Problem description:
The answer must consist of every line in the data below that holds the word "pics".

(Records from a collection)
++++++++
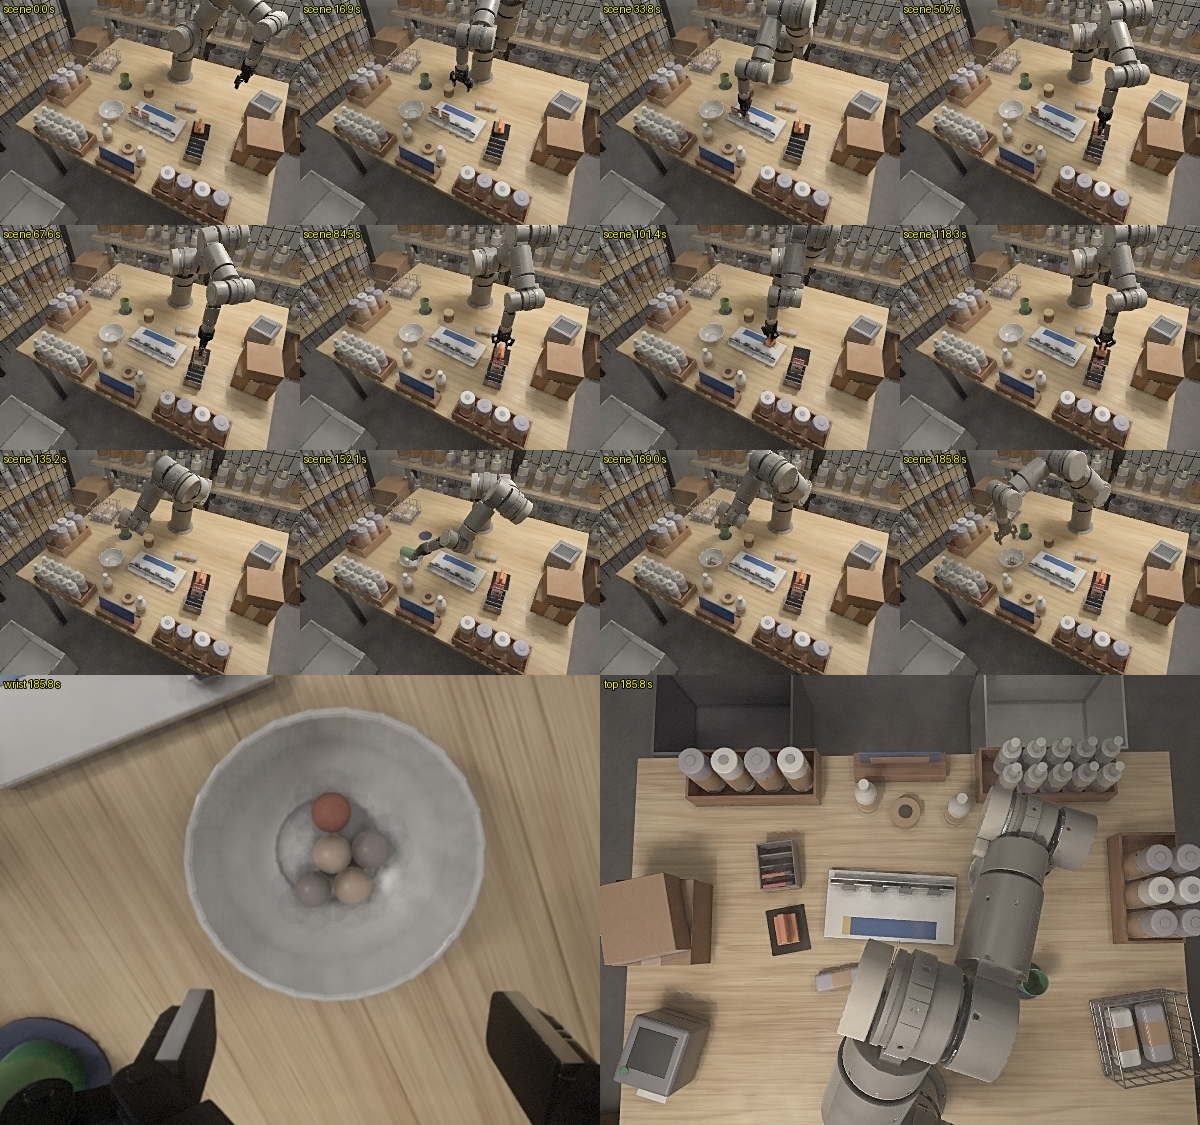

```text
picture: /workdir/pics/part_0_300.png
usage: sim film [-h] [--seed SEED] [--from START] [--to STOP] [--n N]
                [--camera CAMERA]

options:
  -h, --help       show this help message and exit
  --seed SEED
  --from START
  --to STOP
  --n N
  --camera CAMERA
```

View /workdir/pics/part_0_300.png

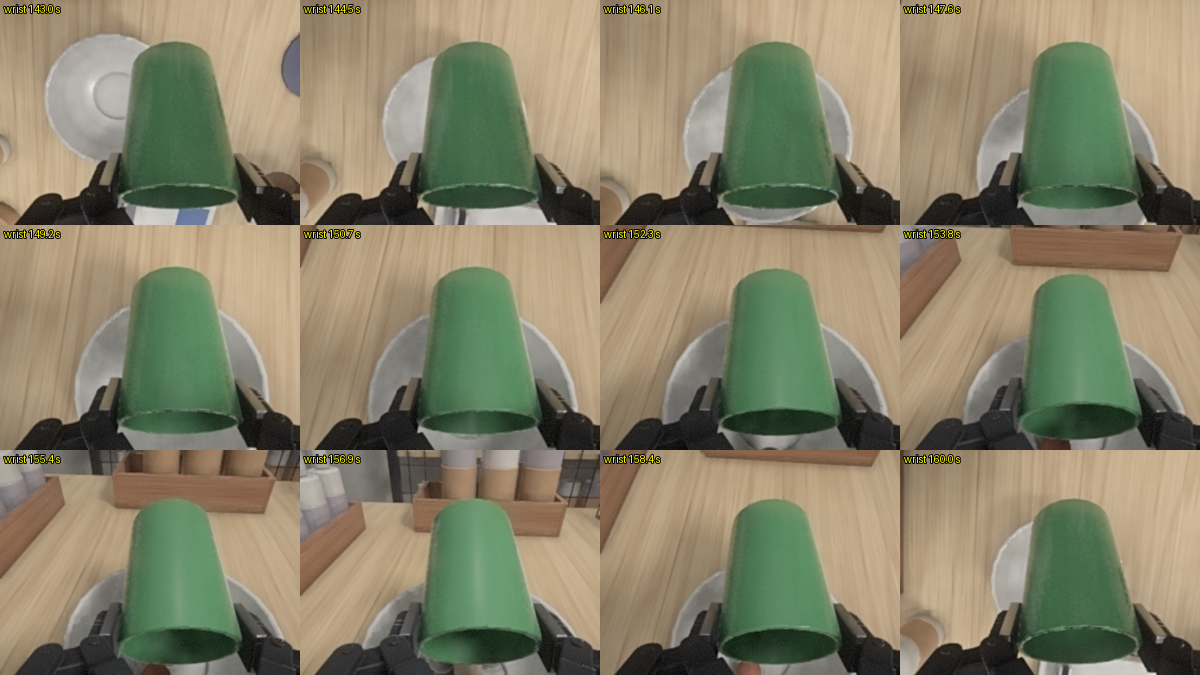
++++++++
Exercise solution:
picture: /workdir/pics/part_0_300.png
View /workdir/pics/part_0_300.png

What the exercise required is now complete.